593 PERSIANN Dynamic IR–Rain-Rate Model (PDIR) for High-Resolution, Real-Time Satellite Precipitation Estimation

Tuesday, 8 January 2019
Hall 4 (Phoenix Convention Center - West and North Buildings)
Phu Nguyen, Univ. of California, Irvine, Irvine, CA; and E. Shearer, M. Ombadi, V. Gorooh, H. Tran, D. Braithwaite, K. Hsu, S. Sorooshian, W. Logan, and F. M. Ralph

Measurements of precipitation at a high spatiotemporal resolution are an important input for hydrometeorological and water resources studies; decision making in disaster management; and weather, climate, and hydrological forecasting. Moreover, to monitor and manage catastrophic disasters such as flash floods, which occur within a few minutes of excessive rainfall, or complex drought phenomena that cause major socio-economic impacts, high-resolution real-time precipitation estimation of great precision is pivotal. A major limitation of satellite infrared (IR)-based algorithms is their reliance on cloud-top temperature (Tb) without incorporating information from underneath the clouds. This is especially noteworthy over the western US, where current IR-based precipitation products fail to accurately capture rainfall events.
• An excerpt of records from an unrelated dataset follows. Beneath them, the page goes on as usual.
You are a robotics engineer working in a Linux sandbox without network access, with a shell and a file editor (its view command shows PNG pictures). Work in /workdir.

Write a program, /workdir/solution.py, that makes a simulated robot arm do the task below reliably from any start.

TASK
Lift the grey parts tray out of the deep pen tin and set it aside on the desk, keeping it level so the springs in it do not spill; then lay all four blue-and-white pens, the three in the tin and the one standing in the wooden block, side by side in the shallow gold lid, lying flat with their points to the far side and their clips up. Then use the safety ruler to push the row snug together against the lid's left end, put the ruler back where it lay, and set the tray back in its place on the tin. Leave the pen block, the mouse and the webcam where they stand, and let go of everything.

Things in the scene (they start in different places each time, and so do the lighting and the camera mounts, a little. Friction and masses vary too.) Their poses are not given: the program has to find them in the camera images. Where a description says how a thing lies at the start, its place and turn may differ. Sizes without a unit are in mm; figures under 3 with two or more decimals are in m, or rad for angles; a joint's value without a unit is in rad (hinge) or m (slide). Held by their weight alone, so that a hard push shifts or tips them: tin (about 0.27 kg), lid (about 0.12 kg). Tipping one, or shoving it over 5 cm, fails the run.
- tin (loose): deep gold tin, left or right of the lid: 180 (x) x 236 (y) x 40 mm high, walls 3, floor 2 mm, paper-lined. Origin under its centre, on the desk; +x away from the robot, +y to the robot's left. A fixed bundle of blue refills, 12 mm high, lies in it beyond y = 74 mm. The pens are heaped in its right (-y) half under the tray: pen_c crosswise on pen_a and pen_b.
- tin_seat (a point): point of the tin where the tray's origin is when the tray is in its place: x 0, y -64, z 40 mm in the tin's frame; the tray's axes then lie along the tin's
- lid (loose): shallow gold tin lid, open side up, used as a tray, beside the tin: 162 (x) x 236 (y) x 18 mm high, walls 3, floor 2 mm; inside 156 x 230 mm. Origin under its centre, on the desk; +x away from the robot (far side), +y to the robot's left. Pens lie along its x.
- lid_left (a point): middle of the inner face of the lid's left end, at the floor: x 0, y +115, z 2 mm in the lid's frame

We propose an algorithm that utilizes climatological data to create a dynamic Tb-Rain rate (RR) relationship that better estimates precipitation, especially over the western US. PERSIANN-Dynamic Infrared-Rain rate (PDIR) system improves the PERSIANN framework by increasing the Tb segmentation threshold, modifying the prior watershed delineation segmentation technique, using Gaussian mixture method for cloud classification, increasing the number of cloud types by extracting in the monthly scale, training dynamic Tb-RR curves with high resolution Multi-Radar Multi-Sensor (MRMS) data and utilizing the SCE-UA optimization technique. PDIR datasets are validated over the western US across several temporal scales including annual, monthly, and daily. In addition, validation is performed for specific extreme atmospheric river (AR) events since ARs are of great importance to the western US, owing to their tendency to bring torrential rainfall. The results show that PDIR is significantly superior to other existing satellite precipitation products in detecting heavy rainfall. The results also provide further evidence that PDIR might be effective in storm monitoring, the design of early warning systems, and disaster management plans for heavy storms associated with ARs over the US west coast.